John looked at me, his head tilted. “Why are you stopping here?”
“No reason.”
“You scared, Lena?”
“No. Why would I be scared? It’s just a city.” I tried to put all thoughts of black magic bokors
and voodoo out of my mind. Just because Ethan had followed Amma into bad times there didn’t
mean I was going to encounter the same Darkness. At least not the same bokor.
Did it?
“If you think New Orleans is just a city, then you’ve got another thing coming.” John’s voice
was low, and I could barely see his face in the darkness of the Tunnels. He sounded as spooked as
I felt. “What are you talking about?”
“The most powerful Caster city in the country—the greatest convergence of Dark and Light
power in modern times. A place where anything can happen, at any hour of the day.”
“At a hundred-year-old bar for two-hundred-year-old Supernaturals?” How frightening could it
be? At least that’s what I tried to tell myself.
He shrugged. “Might as well start there. Knowing Abraham, it won’t be as easy to find him as
we think.”
We started up the stairs and into the bright sunlight that would take us to the Dark Side o’ the
Moon.
The street—a row of shabby bars, sandwiched between more shabby bars—was deserted, which
made sense, considering it was still so early in the day. It looked like all the other streets we’d seen
since the Doorwell brought us up into the infamous French Quarter of New Orleans. The ornately
wrought iron railings swept across every balcony and along every building, even curving around the
street corners. In the stark morning light, the faded colors of the painted plaster were sun-bleached
and peeling. The road was lined with trash, trash piled upon more trash—the only remaining
evidence of the night before.
“I’d hate to see how it looks around here the morning after Mardi Gras,” I said, looking for a
way to pick through the mountain of garbage standing between me and the sidewalk. “Remind me
never to go to a bar.”
“I don’t know. We had some good times back at Exile. You and me and Rid, causing trouble
on the dance floor.” John smiled and I blushed, remembering.
arms around me
dancing, hurried
Ethan’s face
pale and worried
I shook my head, letting the words fall away. “An underground hole for derelict Supernaturals
isn’t what I was talking about.”
“Ah, come on. We weren’t exactly derelicts. Well, you weren’t. Rid and me, we probably
qualified.” He pushed me toward the doorway playfully.
I shoved him back, a little less playfully. “Stop it. That was a million years ago. Maybe two
million. I don’t want to think about it.”
“Come on, Lena. I’m happy. You’re—”
I shot him a look, and he cut himself off. “You will be happy again, I promise. That’s why
we’re here, isn’t it?”
I looked at him, standing there next to me in the middle of a run-down side street in the French
Quarter far too early in the morning, helping me look for the not-quite-a-man John hated more than
anyone in the universe. He had more of a reason to hate Abraham Ravenwood than I did. And he
wasn’t saying a word about what I was making him do.
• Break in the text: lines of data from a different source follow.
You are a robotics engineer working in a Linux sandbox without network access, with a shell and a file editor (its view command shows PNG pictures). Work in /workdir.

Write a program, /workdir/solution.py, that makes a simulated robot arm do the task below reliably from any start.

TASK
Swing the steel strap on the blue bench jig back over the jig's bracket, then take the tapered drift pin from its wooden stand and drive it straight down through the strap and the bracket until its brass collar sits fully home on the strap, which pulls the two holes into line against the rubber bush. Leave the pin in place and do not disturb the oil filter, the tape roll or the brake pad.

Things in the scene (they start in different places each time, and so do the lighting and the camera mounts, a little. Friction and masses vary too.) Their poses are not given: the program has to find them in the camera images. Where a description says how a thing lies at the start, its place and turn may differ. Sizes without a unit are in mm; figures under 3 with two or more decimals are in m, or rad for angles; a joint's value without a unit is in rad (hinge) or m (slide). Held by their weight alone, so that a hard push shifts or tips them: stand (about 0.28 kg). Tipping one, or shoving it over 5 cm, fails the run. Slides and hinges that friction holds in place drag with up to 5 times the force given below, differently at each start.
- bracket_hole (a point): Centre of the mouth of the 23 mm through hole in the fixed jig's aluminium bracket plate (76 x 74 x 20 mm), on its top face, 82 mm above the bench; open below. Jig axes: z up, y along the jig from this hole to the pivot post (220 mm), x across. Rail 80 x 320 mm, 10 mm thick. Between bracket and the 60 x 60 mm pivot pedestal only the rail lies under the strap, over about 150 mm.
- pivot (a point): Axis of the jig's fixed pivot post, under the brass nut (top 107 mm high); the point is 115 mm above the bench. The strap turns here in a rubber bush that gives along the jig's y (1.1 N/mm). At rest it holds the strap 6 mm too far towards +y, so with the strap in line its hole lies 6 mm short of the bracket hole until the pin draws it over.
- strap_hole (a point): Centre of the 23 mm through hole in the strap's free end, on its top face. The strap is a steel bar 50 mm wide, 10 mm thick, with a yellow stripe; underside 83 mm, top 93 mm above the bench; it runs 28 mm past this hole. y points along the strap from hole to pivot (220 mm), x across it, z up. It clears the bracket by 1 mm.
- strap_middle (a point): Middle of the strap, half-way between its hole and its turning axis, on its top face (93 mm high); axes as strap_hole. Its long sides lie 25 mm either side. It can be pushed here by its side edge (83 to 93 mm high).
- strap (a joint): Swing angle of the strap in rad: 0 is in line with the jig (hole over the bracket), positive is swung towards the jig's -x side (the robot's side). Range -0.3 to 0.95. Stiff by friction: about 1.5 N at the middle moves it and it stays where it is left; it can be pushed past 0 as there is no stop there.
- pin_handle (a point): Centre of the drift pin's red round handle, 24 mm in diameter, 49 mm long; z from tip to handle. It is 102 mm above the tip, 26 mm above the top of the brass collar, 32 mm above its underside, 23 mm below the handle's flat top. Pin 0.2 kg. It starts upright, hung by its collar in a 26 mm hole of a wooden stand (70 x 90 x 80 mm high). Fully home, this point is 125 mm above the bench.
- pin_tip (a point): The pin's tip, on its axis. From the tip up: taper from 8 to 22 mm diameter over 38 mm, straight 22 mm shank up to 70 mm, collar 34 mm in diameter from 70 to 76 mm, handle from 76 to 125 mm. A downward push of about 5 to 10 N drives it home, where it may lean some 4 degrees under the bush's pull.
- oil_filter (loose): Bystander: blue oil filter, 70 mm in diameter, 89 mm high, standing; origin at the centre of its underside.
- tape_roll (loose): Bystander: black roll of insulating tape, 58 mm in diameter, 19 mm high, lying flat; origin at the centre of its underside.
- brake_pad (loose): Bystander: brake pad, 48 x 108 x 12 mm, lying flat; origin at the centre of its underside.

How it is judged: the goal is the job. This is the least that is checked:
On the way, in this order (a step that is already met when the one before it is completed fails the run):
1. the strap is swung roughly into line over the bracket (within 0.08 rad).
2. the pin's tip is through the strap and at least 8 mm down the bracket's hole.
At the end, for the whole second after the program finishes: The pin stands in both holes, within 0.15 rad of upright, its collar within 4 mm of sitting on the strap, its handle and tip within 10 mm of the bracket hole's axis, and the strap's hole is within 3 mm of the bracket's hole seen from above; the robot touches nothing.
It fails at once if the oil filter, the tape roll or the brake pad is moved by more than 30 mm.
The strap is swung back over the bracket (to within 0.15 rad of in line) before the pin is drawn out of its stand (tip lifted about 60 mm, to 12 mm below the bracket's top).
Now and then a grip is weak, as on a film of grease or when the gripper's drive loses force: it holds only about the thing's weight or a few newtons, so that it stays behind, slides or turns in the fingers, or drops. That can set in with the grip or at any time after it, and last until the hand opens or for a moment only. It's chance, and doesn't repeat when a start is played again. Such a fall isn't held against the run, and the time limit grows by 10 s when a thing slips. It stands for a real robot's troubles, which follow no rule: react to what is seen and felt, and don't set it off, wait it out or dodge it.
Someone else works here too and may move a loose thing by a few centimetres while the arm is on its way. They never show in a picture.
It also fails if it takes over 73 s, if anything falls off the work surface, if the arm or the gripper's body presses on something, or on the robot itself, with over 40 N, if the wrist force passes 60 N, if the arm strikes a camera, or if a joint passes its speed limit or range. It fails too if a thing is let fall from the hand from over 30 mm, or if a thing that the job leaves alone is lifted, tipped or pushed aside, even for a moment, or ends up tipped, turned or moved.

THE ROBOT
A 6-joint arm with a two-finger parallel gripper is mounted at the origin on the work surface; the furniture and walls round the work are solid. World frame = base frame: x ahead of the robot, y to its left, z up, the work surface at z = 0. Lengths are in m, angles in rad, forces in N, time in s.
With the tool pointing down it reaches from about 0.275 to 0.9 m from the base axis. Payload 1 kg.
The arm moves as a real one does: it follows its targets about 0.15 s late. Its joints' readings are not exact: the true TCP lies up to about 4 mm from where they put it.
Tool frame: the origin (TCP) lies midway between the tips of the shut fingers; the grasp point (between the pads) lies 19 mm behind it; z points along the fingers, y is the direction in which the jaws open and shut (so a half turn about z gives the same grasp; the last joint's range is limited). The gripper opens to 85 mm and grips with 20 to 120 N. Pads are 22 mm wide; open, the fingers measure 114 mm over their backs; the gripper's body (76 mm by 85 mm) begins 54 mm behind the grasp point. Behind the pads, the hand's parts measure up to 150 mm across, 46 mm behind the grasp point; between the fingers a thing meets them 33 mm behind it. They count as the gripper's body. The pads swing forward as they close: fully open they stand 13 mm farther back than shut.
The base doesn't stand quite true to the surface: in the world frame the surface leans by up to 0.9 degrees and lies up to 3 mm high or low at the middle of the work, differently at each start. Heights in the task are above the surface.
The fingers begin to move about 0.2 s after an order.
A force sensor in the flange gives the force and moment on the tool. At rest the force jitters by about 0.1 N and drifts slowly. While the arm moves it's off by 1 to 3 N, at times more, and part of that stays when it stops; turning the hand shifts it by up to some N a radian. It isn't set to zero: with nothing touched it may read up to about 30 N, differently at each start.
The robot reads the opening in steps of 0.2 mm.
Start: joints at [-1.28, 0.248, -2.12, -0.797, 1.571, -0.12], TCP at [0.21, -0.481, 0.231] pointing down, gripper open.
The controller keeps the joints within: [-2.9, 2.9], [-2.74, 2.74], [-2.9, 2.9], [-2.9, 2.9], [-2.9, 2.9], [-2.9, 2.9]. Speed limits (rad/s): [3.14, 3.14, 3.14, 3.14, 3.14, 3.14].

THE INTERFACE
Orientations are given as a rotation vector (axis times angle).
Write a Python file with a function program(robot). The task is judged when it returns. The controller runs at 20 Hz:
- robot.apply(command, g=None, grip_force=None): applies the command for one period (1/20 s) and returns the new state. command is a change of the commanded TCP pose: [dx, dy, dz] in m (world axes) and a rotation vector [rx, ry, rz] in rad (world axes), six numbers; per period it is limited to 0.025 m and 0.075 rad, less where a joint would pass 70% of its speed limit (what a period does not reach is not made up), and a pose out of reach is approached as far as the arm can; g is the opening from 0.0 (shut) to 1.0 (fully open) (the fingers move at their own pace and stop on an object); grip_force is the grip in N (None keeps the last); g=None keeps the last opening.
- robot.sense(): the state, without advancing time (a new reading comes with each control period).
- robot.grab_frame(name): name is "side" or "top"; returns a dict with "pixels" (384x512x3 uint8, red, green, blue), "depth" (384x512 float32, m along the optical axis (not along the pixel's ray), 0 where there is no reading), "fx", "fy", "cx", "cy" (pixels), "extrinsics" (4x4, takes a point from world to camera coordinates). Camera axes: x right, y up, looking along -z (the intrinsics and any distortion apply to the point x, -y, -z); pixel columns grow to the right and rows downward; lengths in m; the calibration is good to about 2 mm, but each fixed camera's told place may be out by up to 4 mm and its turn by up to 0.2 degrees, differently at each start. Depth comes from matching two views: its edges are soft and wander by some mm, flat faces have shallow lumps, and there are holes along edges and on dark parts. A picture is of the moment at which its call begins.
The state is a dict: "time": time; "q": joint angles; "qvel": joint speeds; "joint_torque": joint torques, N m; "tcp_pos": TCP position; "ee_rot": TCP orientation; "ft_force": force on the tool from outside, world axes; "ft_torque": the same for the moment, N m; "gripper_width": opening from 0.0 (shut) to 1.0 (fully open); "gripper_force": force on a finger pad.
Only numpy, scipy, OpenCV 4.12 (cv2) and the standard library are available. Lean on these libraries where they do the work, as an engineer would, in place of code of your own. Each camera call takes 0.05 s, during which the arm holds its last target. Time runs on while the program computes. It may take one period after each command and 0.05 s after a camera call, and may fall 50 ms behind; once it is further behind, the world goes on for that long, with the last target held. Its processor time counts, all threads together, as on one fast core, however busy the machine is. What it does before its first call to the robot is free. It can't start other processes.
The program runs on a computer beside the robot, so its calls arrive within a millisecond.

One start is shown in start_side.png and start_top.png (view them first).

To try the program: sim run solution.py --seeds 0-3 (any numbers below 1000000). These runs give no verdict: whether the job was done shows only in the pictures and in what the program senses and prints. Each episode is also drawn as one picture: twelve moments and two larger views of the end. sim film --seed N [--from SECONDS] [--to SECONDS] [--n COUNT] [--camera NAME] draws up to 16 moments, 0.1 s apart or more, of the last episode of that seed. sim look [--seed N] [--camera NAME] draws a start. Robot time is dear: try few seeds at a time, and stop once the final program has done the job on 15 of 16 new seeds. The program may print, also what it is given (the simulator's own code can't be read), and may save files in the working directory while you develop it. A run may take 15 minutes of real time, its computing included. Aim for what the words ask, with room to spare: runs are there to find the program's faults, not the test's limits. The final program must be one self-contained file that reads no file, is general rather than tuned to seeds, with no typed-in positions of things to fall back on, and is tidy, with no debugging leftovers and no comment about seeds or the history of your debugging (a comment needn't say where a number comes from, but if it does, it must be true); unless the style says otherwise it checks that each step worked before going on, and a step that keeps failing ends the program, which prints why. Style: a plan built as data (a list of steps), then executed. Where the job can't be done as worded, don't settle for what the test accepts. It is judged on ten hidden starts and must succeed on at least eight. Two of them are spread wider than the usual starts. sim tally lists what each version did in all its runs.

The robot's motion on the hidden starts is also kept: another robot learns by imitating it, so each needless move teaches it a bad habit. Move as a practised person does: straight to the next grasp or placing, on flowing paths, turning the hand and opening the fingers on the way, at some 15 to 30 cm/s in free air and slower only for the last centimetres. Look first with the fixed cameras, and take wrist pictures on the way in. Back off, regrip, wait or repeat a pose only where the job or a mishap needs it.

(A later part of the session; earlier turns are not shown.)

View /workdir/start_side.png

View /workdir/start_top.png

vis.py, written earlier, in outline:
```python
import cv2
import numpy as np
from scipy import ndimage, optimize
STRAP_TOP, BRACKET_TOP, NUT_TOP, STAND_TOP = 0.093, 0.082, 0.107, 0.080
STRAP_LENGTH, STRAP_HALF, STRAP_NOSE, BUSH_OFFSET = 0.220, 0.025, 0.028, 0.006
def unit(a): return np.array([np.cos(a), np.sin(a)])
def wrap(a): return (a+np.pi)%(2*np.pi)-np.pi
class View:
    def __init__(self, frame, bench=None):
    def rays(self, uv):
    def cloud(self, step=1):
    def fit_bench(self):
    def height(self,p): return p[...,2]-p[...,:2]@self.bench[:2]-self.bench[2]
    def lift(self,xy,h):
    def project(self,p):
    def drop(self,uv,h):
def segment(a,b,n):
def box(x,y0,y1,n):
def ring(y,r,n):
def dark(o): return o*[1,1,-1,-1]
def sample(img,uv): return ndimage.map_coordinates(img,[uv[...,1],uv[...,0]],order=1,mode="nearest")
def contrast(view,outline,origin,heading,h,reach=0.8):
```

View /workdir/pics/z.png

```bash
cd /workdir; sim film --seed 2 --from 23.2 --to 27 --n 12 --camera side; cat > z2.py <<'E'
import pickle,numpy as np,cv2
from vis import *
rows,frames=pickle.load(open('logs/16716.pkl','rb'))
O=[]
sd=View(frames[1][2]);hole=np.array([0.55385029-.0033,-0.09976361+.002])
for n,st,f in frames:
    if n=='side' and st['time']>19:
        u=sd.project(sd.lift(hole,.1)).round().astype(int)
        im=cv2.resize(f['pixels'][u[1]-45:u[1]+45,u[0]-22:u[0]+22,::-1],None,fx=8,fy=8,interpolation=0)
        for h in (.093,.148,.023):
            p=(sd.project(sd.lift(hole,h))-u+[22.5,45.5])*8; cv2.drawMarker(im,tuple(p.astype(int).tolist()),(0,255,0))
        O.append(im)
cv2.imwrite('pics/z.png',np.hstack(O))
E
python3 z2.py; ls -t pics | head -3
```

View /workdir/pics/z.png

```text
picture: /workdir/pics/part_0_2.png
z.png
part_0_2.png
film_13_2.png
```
Who would’ve thought John would end up being one of the best guys I’d ever met? And who
would’ve thought John would end up volunteering to risk his life to bring back the love of mine?
I smiled at him, though I felt like crying. “John?”
“Yeah?” He wasn’t paying attention. He was looking up at the bar signs, probably wondering
how he was going to get up the nerve to go inside any of them. They all looked like serial killer
hangouts.
“I’m sorry.”
“Huh?” Now he was listening. Confused, but listening.
“About this. That it has to involve you. And if you don’t want it to—I mean, if we don’t find
the Book—”
“We’ll find it.”
“I’m just saying, I won’t blame you if you don’t want to go through with it. Abraham and
everything.” I couldn’t bear to do it to him. Not him and not Liv—no matter how much had gone
down between us. No matter how much she had believed she loved Ethan.
Before.
“We’ll find the Book. Come on. Quit talking crazy.” John kicked a clearing in the trash heap,
and we made our way past the empty beer bottles, past the soggy napkins, and up to the sidewalk.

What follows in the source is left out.